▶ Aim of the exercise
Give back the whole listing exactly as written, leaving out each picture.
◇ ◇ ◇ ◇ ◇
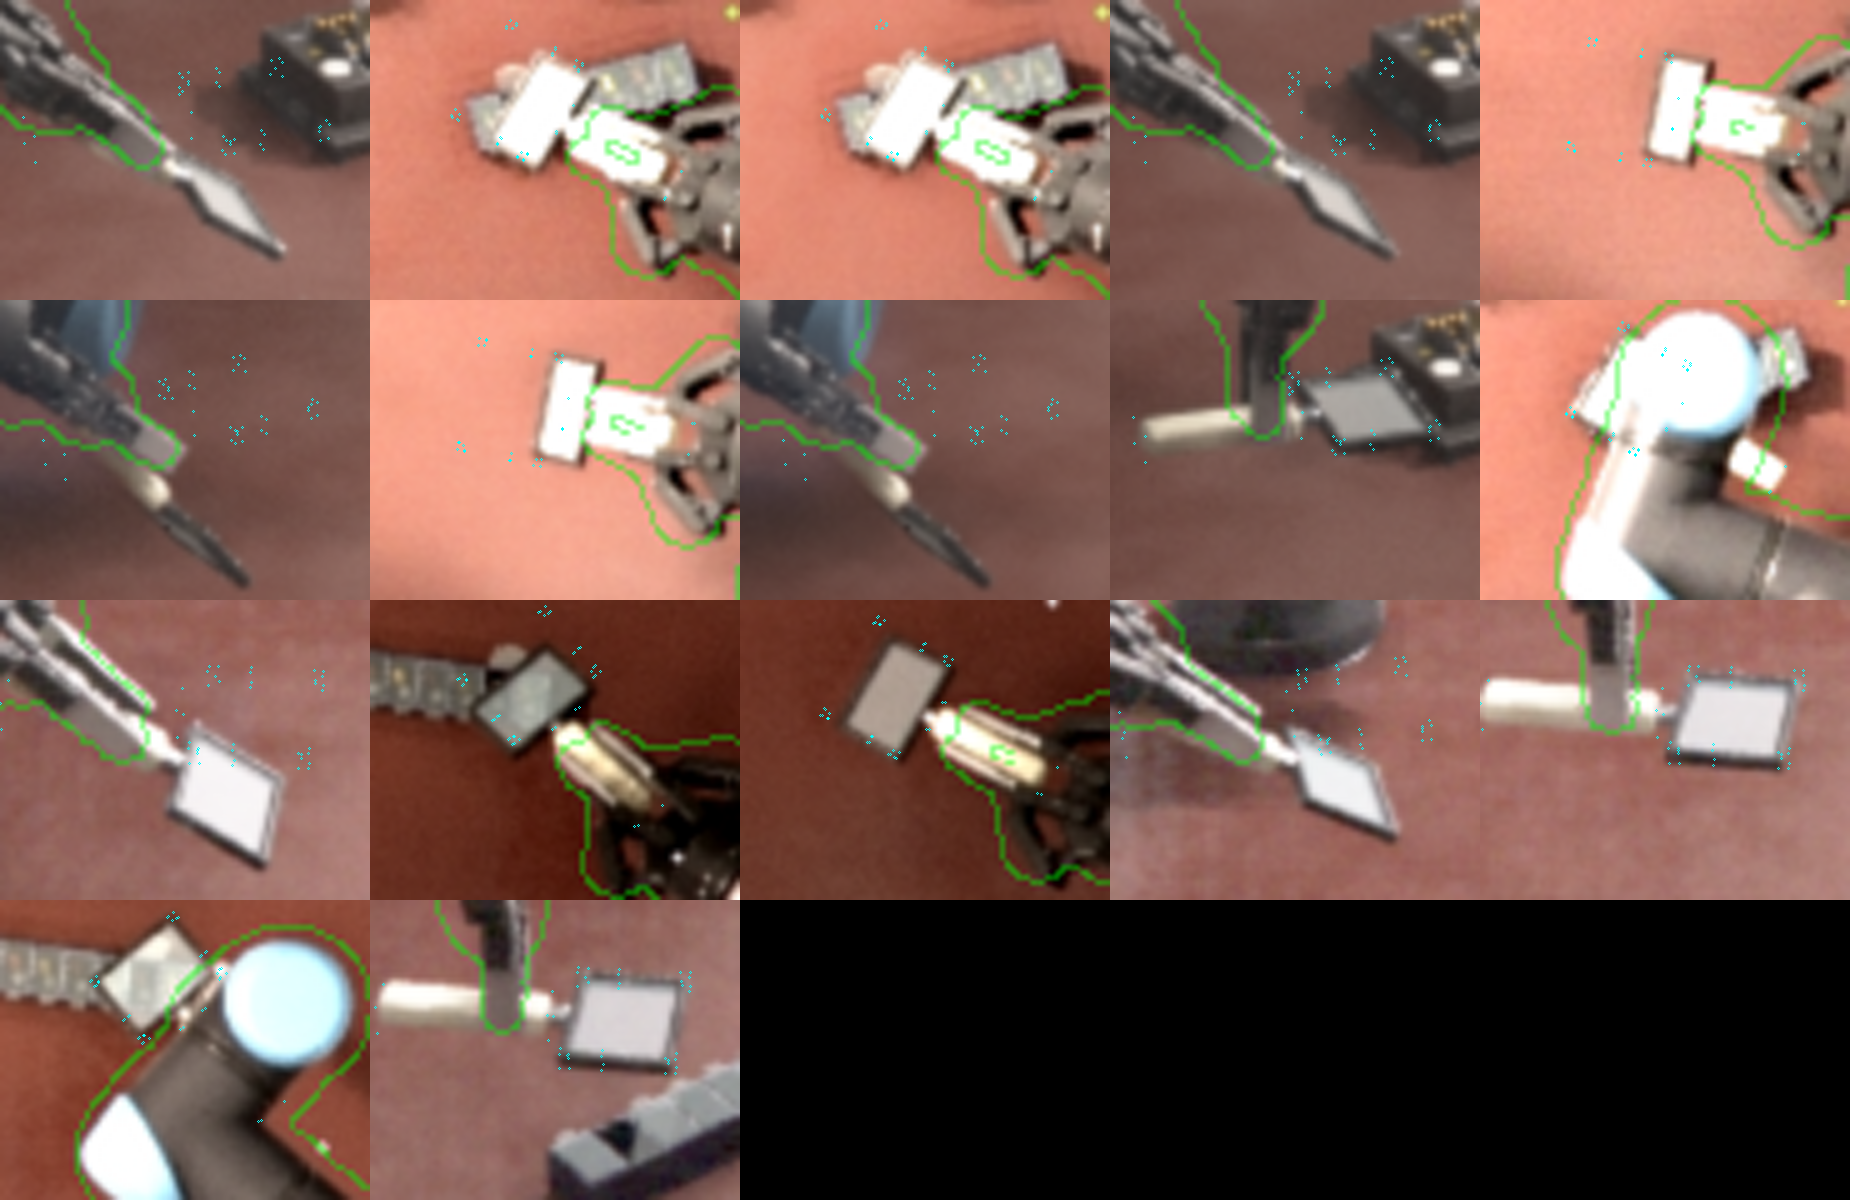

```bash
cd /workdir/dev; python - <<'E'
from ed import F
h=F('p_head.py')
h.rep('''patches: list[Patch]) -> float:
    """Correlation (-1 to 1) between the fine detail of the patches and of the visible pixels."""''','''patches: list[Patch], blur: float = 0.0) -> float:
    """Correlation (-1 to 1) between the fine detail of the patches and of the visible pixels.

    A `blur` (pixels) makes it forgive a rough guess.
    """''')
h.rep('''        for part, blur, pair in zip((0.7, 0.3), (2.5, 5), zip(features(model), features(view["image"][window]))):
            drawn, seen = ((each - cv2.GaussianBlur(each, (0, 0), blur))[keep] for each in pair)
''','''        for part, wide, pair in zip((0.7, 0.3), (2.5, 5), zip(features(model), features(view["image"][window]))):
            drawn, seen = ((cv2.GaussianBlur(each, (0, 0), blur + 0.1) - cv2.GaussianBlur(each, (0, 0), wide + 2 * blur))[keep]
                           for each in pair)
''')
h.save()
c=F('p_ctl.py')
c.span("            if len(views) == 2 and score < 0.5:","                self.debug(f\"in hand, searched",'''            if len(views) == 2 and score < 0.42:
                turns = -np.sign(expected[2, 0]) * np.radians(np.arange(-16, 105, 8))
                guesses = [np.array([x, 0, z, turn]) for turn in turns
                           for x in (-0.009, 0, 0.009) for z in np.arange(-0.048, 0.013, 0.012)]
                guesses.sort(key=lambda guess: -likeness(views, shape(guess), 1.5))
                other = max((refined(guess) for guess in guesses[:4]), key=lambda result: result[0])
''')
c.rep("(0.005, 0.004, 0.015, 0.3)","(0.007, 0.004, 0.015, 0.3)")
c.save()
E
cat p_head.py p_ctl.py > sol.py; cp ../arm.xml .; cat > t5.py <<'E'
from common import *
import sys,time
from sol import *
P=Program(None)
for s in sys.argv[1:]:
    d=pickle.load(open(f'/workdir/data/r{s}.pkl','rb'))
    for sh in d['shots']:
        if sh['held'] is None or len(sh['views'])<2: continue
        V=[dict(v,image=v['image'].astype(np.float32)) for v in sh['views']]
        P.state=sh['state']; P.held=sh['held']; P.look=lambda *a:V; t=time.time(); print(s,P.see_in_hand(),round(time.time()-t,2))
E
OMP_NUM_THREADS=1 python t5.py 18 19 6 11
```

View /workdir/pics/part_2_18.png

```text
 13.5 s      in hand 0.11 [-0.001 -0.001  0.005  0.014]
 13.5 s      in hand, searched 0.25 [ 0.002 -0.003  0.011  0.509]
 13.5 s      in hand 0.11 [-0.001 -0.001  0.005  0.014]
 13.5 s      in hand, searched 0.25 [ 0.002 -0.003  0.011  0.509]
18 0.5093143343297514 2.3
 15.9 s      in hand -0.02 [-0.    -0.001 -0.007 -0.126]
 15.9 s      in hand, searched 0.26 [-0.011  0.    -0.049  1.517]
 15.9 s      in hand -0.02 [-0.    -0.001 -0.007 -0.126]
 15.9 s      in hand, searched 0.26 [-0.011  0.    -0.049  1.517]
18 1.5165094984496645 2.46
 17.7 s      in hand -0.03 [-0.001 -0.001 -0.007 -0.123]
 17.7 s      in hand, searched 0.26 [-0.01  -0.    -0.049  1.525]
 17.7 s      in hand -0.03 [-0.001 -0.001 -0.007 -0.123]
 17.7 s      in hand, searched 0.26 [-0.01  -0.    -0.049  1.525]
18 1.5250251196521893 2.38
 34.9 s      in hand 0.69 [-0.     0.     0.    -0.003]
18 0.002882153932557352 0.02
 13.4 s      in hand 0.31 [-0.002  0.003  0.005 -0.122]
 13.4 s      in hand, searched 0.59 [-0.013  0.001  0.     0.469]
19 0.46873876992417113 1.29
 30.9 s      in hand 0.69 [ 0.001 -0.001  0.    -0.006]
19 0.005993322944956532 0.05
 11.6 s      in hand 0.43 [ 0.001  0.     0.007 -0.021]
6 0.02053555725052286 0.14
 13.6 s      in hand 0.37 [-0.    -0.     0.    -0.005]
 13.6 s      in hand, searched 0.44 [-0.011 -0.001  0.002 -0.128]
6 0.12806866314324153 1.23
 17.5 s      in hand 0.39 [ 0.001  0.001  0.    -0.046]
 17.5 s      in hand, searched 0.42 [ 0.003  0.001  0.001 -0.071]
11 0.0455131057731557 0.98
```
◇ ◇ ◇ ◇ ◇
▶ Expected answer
```bash
cd /workdir/dev; python - <<'E'
from ed import F
h=F('p_head.py')
h.rep('''patches: list[Patch]) -> float:
    """Correlation (-1 to 1) between the fine detail of the patches and of the visible pixels."""''','''patches: list[Patch], blur: float = 0.0) -> float:
    """Correlation (-1 to 1) between the fine detail of the patches and of the visible pixels.

    A `blur` (pixels) makes it forgive a rough guess.
    """''')
h.rep('''        for part, blur, pair in zip((0.7, 0.3), (2.5, 5), zip(features(model), features(view["image"][window]))):
            drawn, seen = ((each - cv2.GaussianBlur(each, (0, 0), blur))[keep] for each in pair)
''','''        for part, wide, pair in zip((0.7, 0.3), (2.5, 5), zip(features(model), features(view["image"][window]))):
            drawn, seen = ((cv2.GaussianBlur(each, (0, 0), blur + 0.1) - cv2.GaussianBlur(each, (0, 0), wide + 2 * blur))[keep]
                           for each in pair)
''')
h.save()
c=F('p_ctl.py')
c.span("            if len(views) == 2 and score < 0.5:","                self.debug(f\"in hand, searched",'''            if len(views) == 2 and score < 0.42:
                turns = -np.sign(expected[2, 0]) * np.radians(np.arange(-16, 105, 8))
                guesses = [np.array([x, 0, z, turn]) for turn in turns
                           for x in (-0.009, 0, 0.009) for z in np.arange(-0.048, 0.013, 0.012)]
                guesses.sort(key=lambda guess: -likeness(views, shape(guess), 1.5))
                other = max((refined(guess) for guess in guesses[:4]), key=lambda result: result[0])
''')
c.rep("(0.005, 0.004, 0.015, 0.3)","(0.007, 0.004, 0.015, 0.3)")
c.save()
E
cat p_head.py p_ctl.py > sol.py; cp ../arm.xml .; cat > t5.py <<'E'
from common import *
import sys,time
from sol import *
P=Program(None)
for s in sys.argv[1:]:
    d=pickle.load(open(f'/workdir/data/r{s}.pkl','rb'))
    for sh in d['shots']:
        if sh['held'] is None or len(sh['views'])<2: continue
        V=[dict(v,image=v['image'].astype(np.float32)) for v in sh['views']]
        P.state=sh['state']; P.held=sh['held']; P.look=lambda *a:V; t=time.time(); print(s,P.see_in_hand(),round(time.time()-t,2))
E
OMP_NUM_THREADS=1 python t5.py 18 19 6 11
```

View /workdir/pics/part_2_18.png

```text
 13.5 s      in hand 0.11 [-0.001 -0.001  0.005  0.014]
 13.5 s      in hand, searched 0.25 [ 0.002 -0.003  0.011  0.509]
 13.5 s      in hand 0.11 [-0.001 -0.001  0.005  0.014]
 13.5 s      in hand, searched 0.25 [ 0.002 -0.003  0.011  0.509]
18 0.5093143343297514 2.3
 15.9 s      in hand -0.02 [-0.    -0.001 -0.007 -0.126]
 15.9 s      in hand, searched 0.26 [-0.011  0.    -0.049  1.517]
 15.9 s      in hand -0.02 [-0.    -0.001 -0.007 -0.126]
 15.9 s      in hand, searched 0.26 [-0.011  0.    -0.049  1.517]
18 1.5165094984496645 2.46
 17.7 s      in hand -0.03 [-0.001 -0.001 -0.007 -0.123]
 17.7 s      in hand, searched 0.26 [-0.01  -0.    -0.049  1.525]
 17.7 s      in hand -0.03 [-0.001 -0.001 -0.007 -0.123]
 17.7 s      in hand, searched 0.26 [-0.01  -0.    -0.049  1.525]
18 1.5250251196521893 2.38
 34.9 s      in hand 0.69 [-0.     0.     0.    -0.003]
18 0.002882153932557352 0.02
 13.4 s      in hand 0.31 [-0.002  0.003  0.005 -0.122]
 13.4 s      in hand, searched 0.59 [-0.013  0.001  0.     0.469]
19 0.46873876992417113 1.29
 30.9 s      in hand 0.69 [ 0.001 -0.001  0.    -0.006]
19 0.005993322944956532 0.05
 11.6 s      in hand 0.43 [ 0.001  0.     0.007 -0.021]
6 0.02053555725052286 0.14
 13.6 s      in hand 0.37 [-0.    -0.     0.    -0.005]
 13.6 s      in hand, searched 0.44 [-0.011 -0.001  0.002 -0.128]
6 0.12806866314324153 1.23
 17.5 s      in hand 0.39 [ 0.001  0.001  0.    -0.046]
 17.5 s      in hand, searched 0.42 [ 0.003  0.001  0.001 -0.071]
11 0.0455131057731557 0.98
```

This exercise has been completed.